ON & OFF THE BEATEN PATH :: Orlando – Traveling the World & Tasting it’s Beers

by David Daugherty on March 23, 2011

The last time I had been to Walt Disney World’s Epcot in Orlando was 25 years ago and I only remember it vaguely. Maybe it’s the fact that everything that week 25 years earlier actually took place in a blur, or maybe it could be chalked up to old age setting in. It certainly COULD NOT have anything to do with 25 years of beer consumption!

The one thing I do remember though is that at Epcot, you could visit countries from all over the world. Oh…and each country furnished their native beer. I figured, “Well, I‘m here, might as well see what they have to offer” Right. Spontaneous. No thought to being the “BeerNetwork Guy” in the least.

Walking around the “world,” we first encountered Mexico and a rather large mariachi band. Enjoyable, I have always loved that style of music.

Sidebar—check this out. Seriously, check this out: http://www.youtube.com/watch?v=oRu_Id9WmBE

Next up, China. There’s an impressive exhibit of the Terracotta Warriors, a spirit army that stood guard at the tomb of Qin Shi Huang, first emperor of the Qin Dynasty. Amazing as it might be, it was also a really warm day and I was ready for a beer.

First stop was the Biergarten in Germany. I ordered a brat, a pretzel and an Altenmünster Oktoberfest. The menu provides this description, “One of the most beautiful regions in Germany is the Allgäu, home of Altenmünster Brewer Beers. Altenmünster is made from rediscovered recipes for connoisseurs, who highly value the use of long-forgotten ingredients creating a full-flavored and timeless beer.” This is a mellow beer with a slightly sweet flavor and malty finish. Glad to see an offering other than the usual German beers readily available here in the states. Delicious start to the tour I would take here at Epcot.
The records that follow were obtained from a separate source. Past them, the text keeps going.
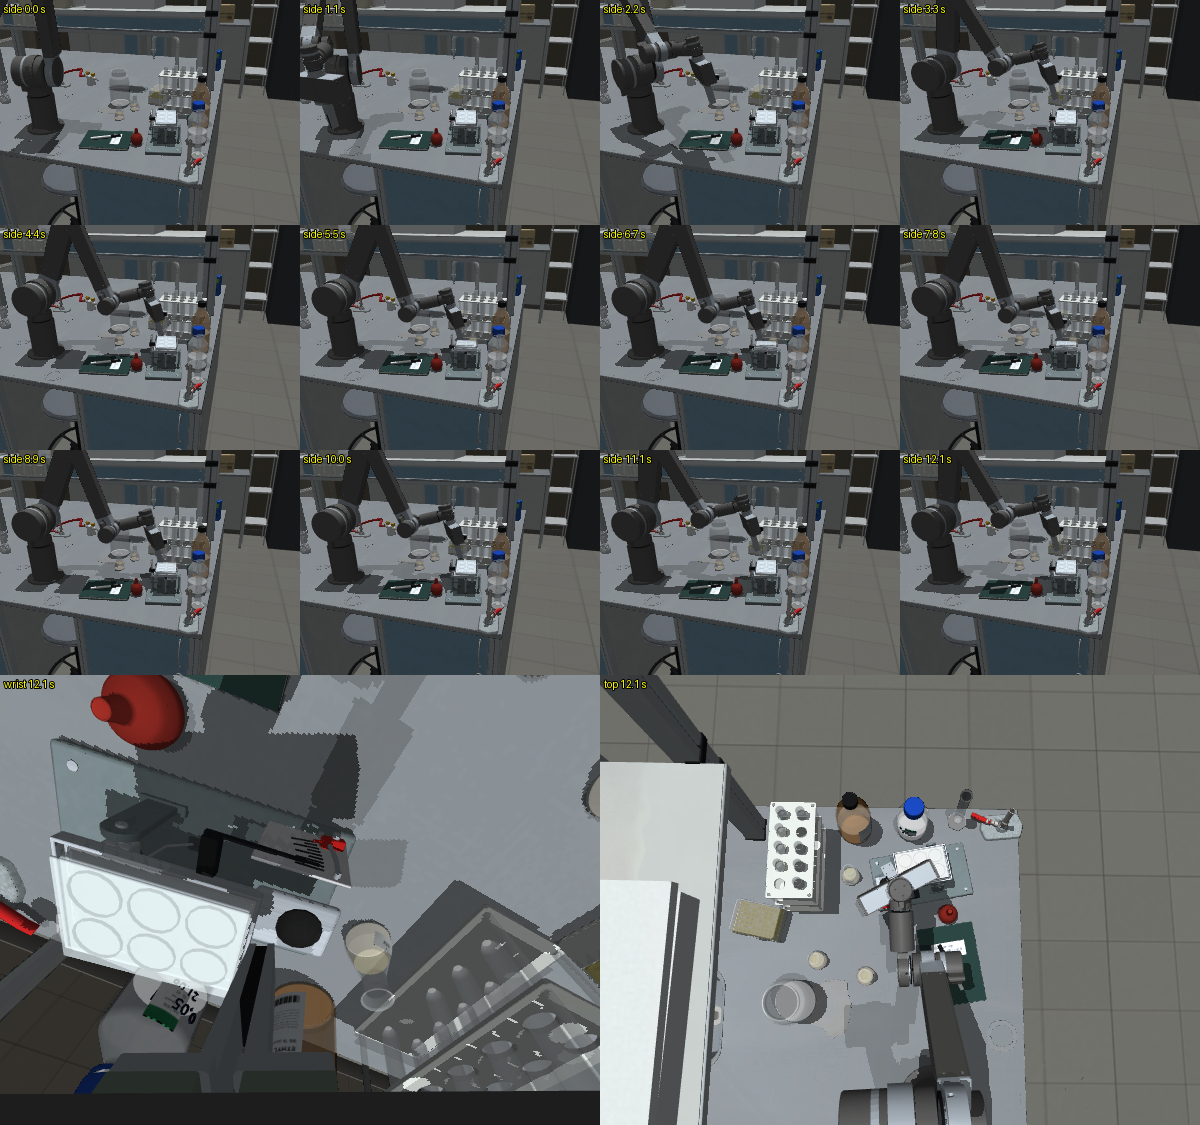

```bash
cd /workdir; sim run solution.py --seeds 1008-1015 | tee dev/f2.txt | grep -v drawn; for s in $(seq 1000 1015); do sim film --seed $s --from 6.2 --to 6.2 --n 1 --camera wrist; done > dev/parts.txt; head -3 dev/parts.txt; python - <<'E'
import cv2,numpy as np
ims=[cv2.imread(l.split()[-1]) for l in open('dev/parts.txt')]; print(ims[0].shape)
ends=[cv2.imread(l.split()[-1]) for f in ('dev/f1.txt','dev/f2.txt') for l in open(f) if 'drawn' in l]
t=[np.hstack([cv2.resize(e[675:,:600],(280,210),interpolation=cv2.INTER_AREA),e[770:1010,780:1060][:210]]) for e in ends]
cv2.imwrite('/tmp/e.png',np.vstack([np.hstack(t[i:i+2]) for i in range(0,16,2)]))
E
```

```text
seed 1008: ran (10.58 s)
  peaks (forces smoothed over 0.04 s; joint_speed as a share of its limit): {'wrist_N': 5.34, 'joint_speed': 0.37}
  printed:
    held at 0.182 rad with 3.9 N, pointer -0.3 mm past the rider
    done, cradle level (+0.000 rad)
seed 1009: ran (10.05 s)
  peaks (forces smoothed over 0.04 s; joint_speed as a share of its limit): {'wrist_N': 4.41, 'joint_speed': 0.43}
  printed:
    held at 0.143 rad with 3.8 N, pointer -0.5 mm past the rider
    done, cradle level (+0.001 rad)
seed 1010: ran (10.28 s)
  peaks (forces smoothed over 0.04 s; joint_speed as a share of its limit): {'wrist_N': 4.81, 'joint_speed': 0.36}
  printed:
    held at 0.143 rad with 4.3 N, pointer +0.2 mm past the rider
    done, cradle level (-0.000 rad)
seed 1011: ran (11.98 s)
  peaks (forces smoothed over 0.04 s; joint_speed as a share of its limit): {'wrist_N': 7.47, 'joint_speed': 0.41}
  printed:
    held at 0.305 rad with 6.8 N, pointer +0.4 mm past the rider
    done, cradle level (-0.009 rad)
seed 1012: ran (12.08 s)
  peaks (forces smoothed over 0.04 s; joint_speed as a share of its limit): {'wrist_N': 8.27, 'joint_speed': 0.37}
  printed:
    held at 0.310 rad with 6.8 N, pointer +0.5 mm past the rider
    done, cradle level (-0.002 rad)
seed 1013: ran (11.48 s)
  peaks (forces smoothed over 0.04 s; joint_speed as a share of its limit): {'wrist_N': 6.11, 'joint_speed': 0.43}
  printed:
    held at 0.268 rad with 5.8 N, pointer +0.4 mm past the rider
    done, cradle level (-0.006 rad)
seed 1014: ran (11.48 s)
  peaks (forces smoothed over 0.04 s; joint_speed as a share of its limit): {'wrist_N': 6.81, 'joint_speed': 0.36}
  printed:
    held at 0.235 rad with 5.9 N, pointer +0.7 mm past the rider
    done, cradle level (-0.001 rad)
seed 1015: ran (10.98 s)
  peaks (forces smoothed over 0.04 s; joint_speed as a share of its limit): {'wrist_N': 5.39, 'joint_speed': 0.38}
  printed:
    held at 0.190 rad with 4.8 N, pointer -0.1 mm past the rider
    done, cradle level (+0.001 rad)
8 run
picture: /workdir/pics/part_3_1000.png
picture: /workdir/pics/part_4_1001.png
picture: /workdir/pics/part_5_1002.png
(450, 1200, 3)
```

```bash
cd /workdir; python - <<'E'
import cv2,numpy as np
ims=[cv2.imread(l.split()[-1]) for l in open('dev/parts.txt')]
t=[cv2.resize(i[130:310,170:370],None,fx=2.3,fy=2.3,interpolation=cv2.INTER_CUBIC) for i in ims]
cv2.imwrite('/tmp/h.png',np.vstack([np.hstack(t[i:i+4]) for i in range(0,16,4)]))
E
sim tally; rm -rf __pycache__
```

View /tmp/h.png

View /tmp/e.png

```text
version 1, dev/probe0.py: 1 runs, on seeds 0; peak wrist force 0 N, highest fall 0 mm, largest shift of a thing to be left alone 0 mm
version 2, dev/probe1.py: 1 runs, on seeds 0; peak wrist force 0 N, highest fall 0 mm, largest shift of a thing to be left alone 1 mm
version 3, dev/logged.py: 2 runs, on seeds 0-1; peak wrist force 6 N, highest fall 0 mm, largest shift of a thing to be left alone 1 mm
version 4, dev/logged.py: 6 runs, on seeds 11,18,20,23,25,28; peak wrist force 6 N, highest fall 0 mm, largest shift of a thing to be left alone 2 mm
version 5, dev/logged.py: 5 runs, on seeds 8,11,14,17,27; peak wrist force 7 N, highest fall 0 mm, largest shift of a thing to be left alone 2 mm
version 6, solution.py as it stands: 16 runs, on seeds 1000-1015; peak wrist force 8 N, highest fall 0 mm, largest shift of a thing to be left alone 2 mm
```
Next, we were off to Italy. We’d written about the Moretti LaRossa in a previous post, and it was the featured beer at Via Napoli, where I ordered the Tortellini Soup. The slightly sweet beer paired very well with the saltiness of the soup made with a clear broth and chives.

After finishing there, we went to Japan where my son Anthony wanted to try Sake. I had never had Sake before, and probably like some of the beers we drink here at YBN, Sake is, for me, something that will probably take some getting used to. The nose had, of course, a wine aroma. Interesting, as rather than just a very dry wine, it tasted like a very dry wine with a touch of vermouth. Not our favorite, but something that needed to be tried.

Lastly, it was off to Morocco. I had the Casablanca Beer, a premium lager with which I was very impressed. This original lager from Casablanca put a nice topper to the end of a very long day. Corny and grainy, it presented a little more to the mouth than the average 4-5% ABV lager too many Americans have grown accustomed to, much like the way Harvey described his experience with the Dominican Republic’s Presidente on his leg of our journeys.

So while this world traveler found sampling some slightly better-than-average regional beer and experimenting with rice wine was fun, upon our return to the hotel around 1 AM, I finished off the evening with a Maker’s 46 from Maker’s Mark Kentucky Bourbon Whiskey—barrel finished with oak staves, 94 proof—neat with a Mayorga Corona 2000 from Nicaragua! Life is good.